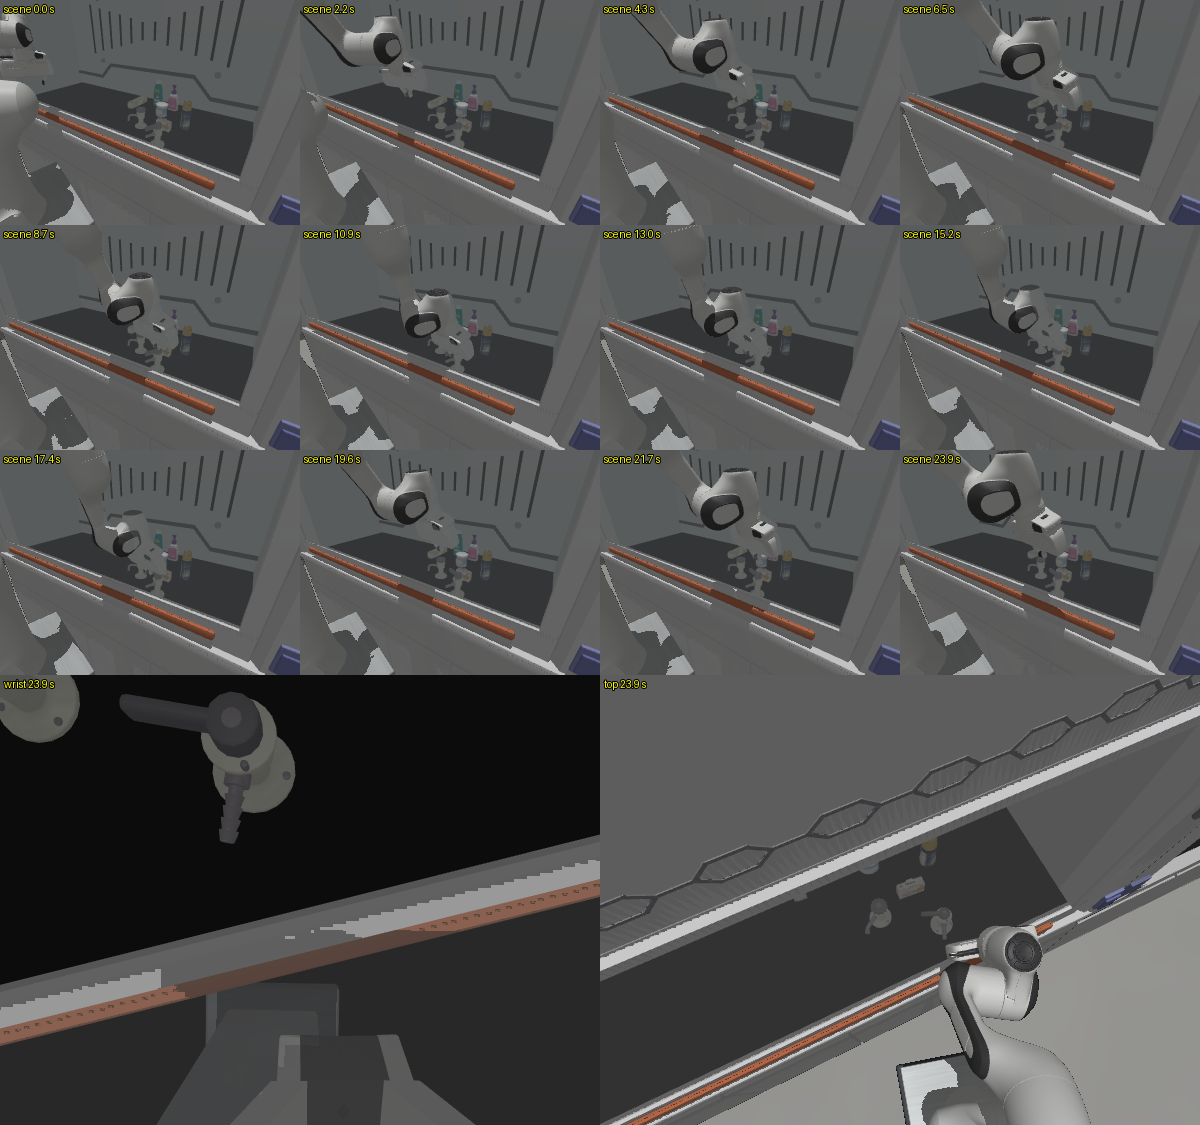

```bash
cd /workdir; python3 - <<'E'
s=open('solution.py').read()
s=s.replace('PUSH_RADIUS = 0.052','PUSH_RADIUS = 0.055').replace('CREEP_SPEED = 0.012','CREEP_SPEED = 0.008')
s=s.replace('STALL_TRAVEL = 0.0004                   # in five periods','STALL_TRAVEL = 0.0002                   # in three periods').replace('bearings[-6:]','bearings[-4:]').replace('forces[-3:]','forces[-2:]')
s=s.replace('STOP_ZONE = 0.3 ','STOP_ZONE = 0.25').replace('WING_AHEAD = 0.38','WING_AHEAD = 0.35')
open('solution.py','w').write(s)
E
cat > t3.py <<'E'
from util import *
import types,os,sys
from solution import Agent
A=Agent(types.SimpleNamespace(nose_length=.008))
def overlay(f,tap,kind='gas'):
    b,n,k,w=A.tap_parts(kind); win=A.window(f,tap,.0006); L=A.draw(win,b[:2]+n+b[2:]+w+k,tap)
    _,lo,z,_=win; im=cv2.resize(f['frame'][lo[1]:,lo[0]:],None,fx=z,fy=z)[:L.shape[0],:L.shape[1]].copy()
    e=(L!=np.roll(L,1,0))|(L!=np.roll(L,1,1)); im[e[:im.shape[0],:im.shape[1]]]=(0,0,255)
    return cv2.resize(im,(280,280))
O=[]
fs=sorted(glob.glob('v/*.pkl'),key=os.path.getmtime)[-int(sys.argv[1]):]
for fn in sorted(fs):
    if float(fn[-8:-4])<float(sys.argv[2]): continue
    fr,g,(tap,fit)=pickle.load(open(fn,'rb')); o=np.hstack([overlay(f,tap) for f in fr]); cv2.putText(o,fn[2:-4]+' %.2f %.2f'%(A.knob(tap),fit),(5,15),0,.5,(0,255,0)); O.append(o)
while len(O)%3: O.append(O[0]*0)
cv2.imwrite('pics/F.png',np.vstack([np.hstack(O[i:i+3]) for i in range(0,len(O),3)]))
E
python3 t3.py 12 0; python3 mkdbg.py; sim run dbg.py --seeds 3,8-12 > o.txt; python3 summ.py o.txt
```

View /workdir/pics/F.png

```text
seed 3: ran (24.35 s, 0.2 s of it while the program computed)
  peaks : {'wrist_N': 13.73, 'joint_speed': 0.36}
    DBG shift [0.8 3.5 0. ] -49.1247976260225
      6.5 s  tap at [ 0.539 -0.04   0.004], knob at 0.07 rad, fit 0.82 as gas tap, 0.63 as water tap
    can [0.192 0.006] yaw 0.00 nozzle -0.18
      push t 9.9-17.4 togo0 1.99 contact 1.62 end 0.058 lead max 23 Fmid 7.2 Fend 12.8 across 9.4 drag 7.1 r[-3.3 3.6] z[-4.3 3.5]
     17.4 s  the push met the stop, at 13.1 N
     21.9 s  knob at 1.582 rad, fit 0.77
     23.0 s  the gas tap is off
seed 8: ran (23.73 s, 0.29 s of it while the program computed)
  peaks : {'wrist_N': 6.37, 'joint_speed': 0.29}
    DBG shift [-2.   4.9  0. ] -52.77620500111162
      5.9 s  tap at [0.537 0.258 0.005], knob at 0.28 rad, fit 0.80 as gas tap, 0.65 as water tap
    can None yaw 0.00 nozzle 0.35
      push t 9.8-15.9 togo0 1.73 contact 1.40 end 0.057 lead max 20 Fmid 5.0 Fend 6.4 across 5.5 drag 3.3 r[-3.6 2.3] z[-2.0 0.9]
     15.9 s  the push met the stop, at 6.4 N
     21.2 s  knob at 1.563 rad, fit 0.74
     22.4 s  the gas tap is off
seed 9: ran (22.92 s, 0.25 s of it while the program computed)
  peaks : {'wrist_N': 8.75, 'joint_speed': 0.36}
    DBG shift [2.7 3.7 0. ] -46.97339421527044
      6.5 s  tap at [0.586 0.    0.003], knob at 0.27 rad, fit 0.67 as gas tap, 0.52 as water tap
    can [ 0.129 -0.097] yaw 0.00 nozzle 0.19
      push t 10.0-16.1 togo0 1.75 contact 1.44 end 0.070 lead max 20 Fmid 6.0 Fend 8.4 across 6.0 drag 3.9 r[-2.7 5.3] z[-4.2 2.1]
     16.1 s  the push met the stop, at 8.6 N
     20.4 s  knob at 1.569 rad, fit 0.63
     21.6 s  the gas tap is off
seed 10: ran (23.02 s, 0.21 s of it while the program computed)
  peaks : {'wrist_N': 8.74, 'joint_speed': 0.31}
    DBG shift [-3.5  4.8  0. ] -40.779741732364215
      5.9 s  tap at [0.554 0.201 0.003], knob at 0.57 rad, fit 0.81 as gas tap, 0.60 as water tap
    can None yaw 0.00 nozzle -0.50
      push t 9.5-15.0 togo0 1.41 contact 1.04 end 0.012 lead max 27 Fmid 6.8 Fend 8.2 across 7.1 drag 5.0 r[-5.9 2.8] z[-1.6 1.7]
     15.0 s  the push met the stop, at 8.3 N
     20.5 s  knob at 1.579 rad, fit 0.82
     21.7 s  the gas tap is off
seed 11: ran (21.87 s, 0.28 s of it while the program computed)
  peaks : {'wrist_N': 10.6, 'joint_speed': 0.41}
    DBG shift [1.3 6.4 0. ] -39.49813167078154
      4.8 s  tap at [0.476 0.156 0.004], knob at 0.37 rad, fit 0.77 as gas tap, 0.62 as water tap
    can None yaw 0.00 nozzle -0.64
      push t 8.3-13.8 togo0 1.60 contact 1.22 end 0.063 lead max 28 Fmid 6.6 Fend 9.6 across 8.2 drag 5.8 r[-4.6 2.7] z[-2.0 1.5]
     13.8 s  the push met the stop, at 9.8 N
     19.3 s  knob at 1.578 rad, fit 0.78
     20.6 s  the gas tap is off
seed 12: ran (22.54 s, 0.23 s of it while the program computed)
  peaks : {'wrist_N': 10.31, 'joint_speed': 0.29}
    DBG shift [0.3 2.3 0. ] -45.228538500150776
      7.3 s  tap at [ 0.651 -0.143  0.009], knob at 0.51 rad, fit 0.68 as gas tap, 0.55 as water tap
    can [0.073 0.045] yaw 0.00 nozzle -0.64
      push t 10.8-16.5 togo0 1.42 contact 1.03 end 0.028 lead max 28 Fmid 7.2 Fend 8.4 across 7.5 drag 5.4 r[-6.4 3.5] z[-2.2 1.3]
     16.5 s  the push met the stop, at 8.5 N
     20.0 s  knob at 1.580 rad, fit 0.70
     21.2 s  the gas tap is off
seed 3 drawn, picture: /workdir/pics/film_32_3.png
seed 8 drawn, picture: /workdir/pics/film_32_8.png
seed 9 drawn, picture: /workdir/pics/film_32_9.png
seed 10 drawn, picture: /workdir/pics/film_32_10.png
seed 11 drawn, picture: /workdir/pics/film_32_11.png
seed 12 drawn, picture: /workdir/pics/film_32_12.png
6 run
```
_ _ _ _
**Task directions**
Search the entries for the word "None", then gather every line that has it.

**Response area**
    _,lo,z,_=win; im=cv2.resize(f['frame'][lo[1]:,lo[0]:],None,fx=z,fy=z)[:L.shape[0],:L.shape[1]].copy()
    can None yaw 0.00 nozzle 0.35
    can None yaw 0.00 nozzle -0.50
    can None yaw 0.00 nozzle -0.64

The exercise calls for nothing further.